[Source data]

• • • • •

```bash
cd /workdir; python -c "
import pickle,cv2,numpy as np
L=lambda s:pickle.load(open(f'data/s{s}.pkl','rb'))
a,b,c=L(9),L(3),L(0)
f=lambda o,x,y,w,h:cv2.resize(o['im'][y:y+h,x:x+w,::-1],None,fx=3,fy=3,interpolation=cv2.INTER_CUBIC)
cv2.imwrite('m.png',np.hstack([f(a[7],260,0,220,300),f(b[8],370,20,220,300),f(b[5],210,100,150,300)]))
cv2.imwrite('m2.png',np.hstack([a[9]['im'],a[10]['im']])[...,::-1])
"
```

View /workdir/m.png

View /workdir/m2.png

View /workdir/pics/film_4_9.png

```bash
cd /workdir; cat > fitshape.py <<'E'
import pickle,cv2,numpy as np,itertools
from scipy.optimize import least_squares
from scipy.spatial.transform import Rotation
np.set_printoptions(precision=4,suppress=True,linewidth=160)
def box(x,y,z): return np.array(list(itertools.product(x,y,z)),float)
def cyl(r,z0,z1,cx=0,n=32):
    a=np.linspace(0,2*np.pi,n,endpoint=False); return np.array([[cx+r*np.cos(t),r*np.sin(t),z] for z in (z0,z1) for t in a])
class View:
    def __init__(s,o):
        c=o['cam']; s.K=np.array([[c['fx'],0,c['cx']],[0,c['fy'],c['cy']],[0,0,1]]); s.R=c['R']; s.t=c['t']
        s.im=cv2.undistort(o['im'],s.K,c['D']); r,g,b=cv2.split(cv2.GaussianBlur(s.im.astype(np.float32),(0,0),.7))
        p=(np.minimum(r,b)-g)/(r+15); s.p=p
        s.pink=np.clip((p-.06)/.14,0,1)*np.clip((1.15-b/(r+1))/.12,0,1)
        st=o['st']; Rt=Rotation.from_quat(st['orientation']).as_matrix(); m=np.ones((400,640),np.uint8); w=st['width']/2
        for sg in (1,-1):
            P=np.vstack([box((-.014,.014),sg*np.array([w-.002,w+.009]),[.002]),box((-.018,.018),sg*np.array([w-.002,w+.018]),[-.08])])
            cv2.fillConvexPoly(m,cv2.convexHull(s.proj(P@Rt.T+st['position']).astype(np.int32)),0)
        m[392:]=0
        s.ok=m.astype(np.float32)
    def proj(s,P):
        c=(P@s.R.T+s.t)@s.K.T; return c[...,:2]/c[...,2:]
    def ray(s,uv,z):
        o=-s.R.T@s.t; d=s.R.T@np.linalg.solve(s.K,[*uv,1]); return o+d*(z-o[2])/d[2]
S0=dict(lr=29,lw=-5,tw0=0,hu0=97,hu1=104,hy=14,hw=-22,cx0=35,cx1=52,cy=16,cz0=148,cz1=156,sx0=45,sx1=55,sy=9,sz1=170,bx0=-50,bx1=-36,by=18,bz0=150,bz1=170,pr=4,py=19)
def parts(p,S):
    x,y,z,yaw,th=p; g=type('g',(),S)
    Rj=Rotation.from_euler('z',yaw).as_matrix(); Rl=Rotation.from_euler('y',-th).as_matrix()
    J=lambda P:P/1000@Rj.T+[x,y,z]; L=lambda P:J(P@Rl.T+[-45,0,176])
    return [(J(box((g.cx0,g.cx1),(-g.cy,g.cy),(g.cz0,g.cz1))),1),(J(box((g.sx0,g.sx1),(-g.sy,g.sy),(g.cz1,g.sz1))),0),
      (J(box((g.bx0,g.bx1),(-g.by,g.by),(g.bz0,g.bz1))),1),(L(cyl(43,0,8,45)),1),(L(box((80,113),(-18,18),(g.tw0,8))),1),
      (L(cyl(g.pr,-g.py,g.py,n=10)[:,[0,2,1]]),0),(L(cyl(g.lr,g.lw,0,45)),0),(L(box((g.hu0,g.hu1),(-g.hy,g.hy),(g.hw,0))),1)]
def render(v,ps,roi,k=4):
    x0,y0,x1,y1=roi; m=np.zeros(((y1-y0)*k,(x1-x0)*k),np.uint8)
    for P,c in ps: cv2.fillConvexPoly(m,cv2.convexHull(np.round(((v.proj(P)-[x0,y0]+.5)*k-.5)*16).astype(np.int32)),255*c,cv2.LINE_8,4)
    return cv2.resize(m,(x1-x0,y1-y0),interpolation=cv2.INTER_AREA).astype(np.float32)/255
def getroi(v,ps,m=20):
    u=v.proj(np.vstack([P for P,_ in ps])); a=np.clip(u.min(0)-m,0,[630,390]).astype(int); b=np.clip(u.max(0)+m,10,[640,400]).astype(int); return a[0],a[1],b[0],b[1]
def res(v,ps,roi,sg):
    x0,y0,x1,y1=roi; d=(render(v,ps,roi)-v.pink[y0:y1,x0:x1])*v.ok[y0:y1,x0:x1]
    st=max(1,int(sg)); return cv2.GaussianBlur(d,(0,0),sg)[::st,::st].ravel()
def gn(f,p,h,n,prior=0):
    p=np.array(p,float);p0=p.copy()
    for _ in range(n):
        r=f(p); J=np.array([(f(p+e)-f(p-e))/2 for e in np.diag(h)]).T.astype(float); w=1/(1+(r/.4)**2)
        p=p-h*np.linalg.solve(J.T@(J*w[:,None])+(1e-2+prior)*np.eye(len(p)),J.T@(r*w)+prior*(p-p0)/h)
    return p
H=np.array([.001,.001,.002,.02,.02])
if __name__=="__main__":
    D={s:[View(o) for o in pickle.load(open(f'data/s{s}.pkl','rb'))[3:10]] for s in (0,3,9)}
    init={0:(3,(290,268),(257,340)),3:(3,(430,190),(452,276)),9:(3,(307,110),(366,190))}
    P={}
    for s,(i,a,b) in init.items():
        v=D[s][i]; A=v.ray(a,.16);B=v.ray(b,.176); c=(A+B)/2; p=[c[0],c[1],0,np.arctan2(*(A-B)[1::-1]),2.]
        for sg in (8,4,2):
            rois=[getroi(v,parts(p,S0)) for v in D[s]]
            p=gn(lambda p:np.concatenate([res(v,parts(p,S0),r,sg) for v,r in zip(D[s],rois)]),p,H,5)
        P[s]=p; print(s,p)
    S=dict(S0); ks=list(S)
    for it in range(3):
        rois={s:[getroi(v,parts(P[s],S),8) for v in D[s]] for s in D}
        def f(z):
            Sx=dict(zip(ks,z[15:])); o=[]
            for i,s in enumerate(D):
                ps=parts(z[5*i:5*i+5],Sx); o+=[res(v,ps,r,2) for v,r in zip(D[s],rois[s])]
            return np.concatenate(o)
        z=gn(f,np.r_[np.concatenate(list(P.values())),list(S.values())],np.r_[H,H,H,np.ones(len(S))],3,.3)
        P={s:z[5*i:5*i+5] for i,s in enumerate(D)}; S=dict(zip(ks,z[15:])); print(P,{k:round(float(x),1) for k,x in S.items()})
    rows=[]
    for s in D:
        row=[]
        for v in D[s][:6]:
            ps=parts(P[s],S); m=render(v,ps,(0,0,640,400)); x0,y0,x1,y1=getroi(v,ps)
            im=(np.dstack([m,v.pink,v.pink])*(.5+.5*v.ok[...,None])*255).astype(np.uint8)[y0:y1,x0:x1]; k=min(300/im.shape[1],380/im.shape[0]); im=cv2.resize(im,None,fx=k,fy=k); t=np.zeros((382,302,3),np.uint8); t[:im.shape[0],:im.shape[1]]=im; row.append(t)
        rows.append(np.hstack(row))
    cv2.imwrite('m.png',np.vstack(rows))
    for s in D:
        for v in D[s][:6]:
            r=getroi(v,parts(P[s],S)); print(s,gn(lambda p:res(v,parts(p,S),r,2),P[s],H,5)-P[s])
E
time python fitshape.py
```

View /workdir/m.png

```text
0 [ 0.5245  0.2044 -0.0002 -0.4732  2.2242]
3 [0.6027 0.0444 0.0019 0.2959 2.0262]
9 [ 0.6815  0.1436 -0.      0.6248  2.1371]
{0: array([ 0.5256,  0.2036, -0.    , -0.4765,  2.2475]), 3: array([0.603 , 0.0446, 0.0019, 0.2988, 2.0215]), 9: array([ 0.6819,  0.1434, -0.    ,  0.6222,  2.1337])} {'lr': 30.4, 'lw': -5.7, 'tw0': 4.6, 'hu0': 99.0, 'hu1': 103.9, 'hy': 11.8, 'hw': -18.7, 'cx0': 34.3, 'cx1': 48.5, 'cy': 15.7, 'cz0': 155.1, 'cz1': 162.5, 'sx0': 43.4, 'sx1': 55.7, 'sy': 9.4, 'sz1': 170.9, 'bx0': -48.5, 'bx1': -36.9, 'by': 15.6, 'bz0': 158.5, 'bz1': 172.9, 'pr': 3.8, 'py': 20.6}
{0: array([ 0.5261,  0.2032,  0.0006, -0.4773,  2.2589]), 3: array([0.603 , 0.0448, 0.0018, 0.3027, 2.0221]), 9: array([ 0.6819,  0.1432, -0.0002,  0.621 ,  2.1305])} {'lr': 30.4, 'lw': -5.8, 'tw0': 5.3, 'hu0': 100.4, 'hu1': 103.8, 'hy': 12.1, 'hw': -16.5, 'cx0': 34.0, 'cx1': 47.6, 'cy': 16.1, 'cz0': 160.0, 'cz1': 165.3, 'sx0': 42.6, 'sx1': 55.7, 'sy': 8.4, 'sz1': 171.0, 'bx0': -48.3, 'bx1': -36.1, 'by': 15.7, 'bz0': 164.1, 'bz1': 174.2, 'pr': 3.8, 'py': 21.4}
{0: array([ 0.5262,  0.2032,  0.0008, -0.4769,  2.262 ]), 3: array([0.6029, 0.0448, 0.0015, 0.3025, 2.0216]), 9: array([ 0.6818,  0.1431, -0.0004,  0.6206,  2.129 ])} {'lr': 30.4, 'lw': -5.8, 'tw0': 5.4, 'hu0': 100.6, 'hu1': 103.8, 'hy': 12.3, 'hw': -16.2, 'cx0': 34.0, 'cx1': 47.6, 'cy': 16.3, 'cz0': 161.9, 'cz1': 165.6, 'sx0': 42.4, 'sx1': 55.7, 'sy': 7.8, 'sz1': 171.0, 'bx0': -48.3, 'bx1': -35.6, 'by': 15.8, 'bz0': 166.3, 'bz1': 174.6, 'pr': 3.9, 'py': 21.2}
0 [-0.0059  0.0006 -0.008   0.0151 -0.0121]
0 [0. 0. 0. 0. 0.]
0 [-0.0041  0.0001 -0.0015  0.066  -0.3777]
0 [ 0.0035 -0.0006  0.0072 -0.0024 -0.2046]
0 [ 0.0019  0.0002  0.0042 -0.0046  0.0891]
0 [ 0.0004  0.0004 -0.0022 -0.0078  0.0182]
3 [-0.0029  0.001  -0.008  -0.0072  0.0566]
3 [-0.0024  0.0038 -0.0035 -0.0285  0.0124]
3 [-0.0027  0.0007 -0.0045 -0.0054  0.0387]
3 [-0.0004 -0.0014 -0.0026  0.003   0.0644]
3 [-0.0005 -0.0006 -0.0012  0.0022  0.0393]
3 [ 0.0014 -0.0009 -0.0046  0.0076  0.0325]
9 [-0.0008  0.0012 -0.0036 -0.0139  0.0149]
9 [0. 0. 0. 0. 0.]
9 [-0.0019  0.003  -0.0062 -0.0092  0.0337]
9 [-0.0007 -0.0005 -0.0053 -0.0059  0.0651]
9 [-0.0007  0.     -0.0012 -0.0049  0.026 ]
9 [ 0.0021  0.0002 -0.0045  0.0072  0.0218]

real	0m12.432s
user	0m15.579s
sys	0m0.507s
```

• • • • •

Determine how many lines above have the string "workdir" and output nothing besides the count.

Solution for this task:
6